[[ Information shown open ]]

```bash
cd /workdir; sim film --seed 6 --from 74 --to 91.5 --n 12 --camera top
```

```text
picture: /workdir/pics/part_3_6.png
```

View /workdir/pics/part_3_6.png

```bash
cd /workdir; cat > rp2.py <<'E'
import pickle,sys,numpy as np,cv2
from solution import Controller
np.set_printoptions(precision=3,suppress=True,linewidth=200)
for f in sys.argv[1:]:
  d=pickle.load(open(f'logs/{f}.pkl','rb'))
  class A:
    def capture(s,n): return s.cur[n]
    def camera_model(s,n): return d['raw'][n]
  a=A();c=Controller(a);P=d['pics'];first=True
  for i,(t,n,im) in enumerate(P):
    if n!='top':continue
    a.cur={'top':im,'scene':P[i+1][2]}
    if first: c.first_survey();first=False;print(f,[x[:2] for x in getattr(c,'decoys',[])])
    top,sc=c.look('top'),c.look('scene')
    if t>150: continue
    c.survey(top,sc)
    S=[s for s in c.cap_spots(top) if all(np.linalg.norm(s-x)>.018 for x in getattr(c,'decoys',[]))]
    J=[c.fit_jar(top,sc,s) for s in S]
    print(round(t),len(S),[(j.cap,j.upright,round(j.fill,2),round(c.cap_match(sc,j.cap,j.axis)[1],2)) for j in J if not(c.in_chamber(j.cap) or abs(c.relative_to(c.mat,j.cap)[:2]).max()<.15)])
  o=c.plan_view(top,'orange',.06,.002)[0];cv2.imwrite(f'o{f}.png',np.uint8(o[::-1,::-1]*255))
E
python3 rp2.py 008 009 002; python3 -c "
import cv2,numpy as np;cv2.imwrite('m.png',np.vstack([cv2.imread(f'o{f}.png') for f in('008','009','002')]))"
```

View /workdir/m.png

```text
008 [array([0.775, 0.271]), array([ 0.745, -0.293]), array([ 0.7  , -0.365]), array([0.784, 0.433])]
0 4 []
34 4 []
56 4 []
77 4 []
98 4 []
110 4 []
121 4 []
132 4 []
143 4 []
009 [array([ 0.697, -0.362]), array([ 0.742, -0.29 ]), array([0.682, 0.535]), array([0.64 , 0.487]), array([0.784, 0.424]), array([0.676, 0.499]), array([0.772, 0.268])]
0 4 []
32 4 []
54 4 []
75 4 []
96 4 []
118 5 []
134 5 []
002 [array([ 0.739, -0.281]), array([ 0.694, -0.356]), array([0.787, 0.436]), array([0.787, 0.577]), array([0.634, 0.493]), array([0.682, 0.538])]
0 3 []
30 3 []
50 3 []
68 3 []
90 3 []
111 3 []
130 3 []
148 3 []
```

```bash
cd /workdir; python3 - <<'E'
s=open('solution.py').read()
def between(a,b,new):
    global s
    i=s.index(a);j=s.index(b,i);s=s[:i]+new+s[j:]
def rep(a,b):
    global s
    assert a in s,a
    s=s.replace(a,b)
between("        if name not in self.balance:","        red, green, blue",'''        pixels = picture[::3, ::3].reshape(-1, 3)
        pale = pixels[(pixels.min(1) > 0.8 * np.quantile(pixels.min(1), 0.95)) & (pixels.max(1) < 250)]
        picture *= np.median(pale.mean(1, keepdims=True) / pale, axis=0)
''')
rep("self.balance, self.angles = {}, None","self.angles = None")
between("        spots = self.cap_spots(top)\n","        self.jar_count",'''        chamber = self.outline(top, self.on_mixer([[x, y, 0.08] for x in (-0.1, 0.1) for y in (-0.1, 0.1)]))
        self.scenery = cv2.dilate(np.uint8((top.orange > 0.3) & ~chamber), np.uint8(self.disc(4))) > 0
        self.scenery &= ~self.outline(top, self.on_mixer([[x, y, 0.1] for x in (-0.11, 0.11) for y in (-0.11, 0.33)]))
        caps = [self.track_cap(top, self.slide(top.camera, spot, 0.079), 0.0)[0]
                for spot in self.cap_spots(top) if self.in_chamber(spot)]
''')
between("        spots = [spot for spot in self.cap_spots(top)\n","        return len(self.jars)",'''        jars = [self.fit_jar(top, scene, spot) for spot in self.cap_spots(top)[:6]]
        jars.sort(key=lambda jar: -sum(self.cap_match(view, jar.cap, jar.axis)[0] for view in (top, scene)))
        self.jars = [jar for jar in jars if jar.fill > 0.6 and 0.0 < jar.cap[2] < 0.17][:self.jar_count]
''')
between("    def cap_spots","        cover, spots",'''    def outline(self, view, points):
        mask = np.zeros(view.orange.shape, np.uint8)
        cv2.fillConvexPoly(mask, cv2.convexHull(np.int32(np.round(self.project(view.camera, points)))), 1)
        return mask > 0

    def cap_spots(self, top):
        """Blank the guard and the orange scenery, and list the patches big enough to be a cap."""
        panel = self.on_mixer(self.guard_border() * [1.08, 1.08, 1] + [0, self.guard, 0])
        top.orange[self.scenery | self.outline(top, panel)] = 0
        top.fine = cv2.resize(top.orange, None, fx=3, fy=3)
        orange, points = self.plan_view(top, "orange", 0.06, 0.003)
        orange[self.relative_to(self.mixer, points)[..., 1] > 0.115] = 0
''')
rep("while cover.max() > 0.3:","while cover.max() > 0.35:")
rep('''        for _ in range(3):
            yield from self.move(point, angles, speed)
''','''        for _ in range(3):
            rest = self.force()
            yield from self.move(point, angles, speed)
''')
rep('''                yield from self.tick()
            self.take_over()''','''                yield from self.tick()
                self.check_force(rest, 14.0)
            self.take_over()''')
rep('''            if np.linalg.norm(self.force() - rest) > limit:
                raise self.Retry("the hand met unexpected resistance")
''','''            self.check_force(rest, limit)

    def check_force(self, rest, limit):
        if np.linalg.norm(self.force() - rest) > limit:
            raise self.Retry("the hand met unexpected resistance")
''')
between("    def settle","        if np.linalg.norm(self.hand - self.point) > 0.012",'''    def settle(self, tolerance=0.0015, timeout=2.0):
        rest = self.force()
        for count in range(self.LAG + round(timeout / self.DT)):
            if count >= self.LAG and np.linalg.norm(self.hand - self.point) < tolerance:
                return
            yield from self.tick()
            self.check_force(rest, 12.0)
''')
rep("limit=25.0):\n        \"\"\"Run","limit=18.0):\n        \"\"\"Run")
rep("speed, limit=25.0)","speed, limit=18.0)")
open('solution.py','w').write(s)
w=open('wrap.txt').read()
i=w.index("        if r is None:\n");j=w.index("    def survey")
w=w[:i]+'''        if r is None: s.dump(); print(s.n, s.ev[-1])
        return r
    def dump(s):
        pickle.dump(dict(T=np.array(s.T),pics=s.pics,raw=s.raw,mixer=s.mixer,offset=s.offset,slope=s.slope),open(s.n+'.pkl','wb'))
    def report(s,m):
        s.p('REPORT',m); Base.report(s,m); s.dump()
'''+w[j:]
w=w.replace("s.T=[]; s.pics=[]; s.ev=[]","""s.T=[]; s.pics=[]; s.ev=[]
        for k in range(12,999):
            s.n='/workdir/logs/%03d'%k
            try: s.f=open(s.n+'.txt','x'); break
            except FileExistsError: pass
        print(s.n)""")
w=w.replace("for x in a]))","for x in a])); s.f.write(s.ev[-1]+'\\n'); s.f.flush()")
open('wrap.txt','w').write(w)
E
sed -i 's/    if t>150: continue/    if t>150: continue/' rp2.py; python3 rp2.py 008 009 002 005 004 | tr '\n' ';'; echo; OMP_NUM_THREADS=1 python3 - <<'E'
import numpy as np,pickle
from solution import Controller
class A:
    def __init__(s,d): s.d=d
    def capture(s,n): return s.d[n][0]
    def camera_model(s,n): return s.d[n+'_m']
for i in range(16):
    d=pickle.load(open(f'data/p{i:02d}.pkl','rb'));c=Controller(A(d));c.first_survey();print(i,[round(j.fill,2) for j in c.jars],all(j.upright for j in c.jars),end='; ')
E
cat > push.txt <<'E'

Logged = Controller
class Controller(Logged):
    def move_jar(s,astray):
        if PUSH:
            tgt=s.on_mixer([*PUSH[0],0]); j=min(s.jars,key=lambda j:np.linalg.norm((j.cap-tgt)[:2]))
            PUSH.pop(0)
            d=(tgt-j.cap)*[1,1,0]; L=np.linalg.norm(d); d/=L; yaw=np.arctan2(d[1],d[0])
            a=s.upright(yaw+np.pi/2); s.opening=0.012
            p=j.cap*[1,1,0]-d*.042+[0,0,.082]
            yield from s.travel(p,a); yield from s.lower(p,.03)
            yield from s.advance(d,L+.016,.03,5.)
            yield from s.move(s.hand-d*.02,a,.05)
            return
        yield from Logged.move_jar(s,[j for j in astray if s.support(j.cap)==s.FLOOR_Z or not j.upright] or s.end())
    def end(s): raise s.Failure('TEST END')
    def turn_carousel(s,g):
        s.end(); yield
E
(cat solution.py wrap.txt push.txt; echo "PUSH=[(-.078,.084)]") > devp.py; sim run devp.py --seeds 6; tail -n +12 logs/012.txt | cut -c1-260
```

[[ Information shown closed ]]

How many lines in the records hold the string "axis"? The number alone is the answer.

3